Goldman Sachs recommended buying e-commerce conglomerate InterActiveCorp ( IACI) Friday, on the basis of higher earnings expectations.

The company is the Barry Diller vehicle that used to be called USA Interactive.

Analyst Anthony Noto raised second-quarter and full-year 2003 revenue and earnings estimates, citing "impressive fundamentals, strong balance sheet and valuation, which make it an attractive investment leveraged to the secular growth of the Internet."

The firm now expects the operator of the travel sites Expedia ( EXPE) and Hotels.com ( ROOM) to earn 17 cents a share in the second quarter, up from the 16 cents it estimated previously, and for revenue to reach $1.52 billion, from $1.50 billion.

For 2003, Noto predicts a slightly higher profit of 76 cents a share, up from 75 cents, and for sales to hit $6.22 billion, above his initial estimate of $6.16 billion.

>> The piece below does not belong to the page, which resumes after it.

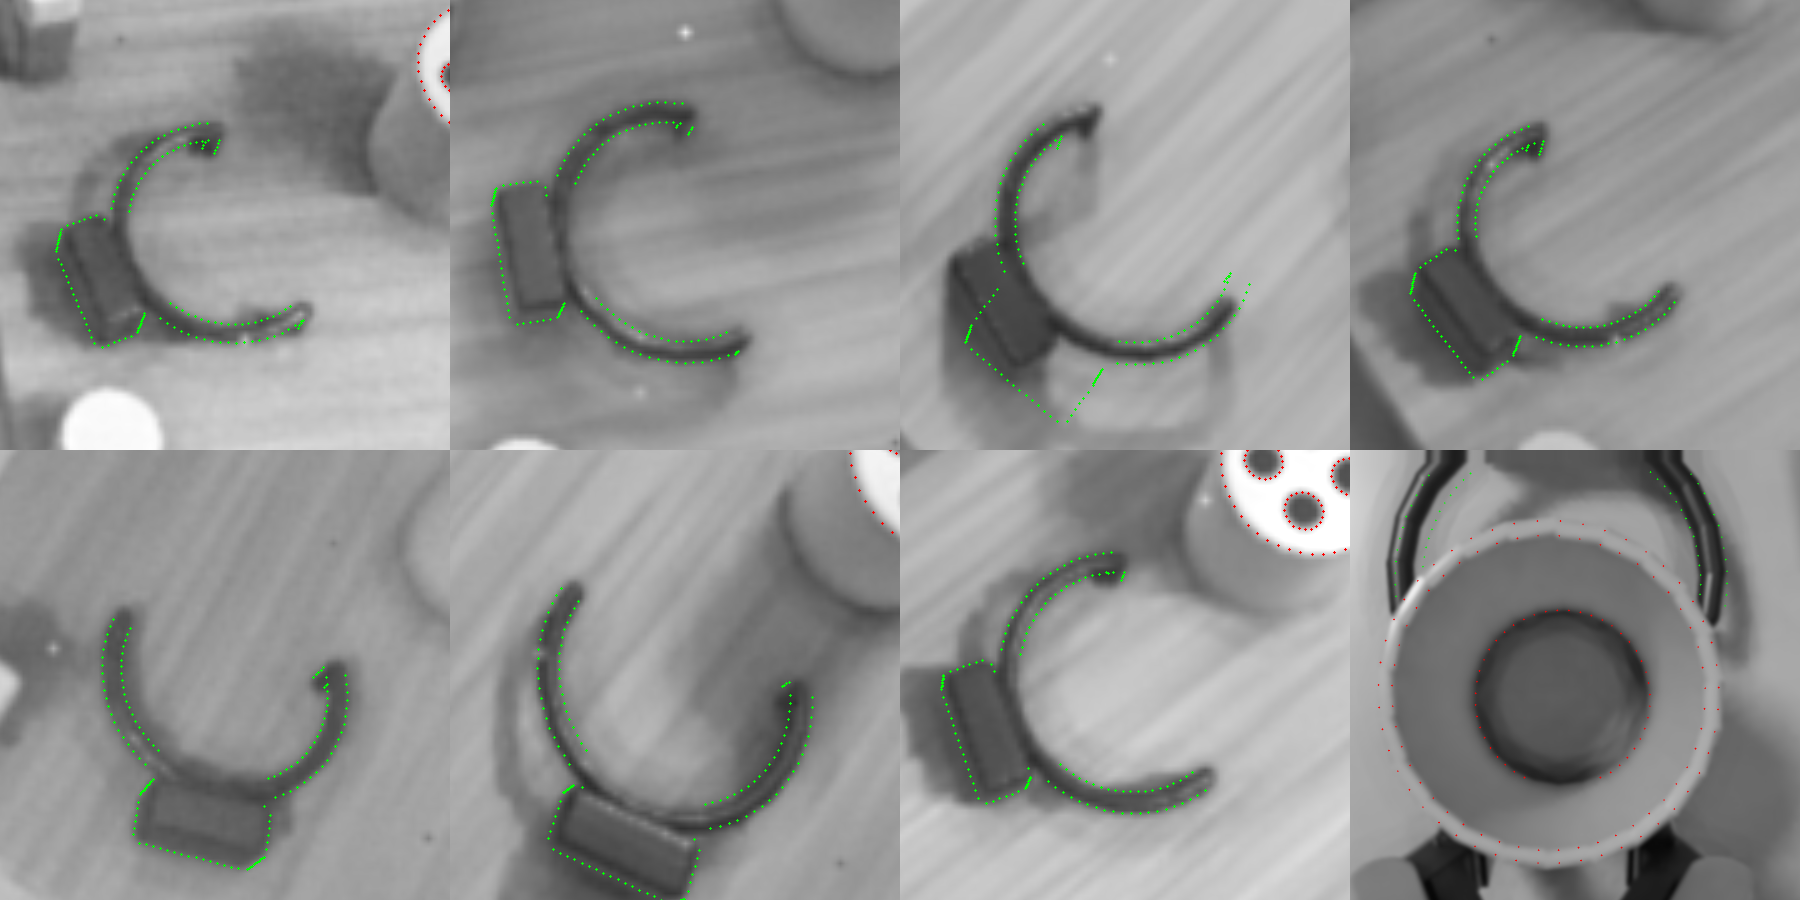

On the basis of these expectations, Noto believes the stock has the potential to rise 20% from current levels over an unspecified time frame.

Noto said several catalysts warrant the improved outlook, including completion of acquisitions and increased stock buyback activity.

The analyst kept his outperform rating on the stock. Goldman Sachs makes a market in the stock of and has an investment banking relationship with InterActiveCorp.

Shares of the company were $1.18 higher, or 3%, at $39.02 in morning trading Friday.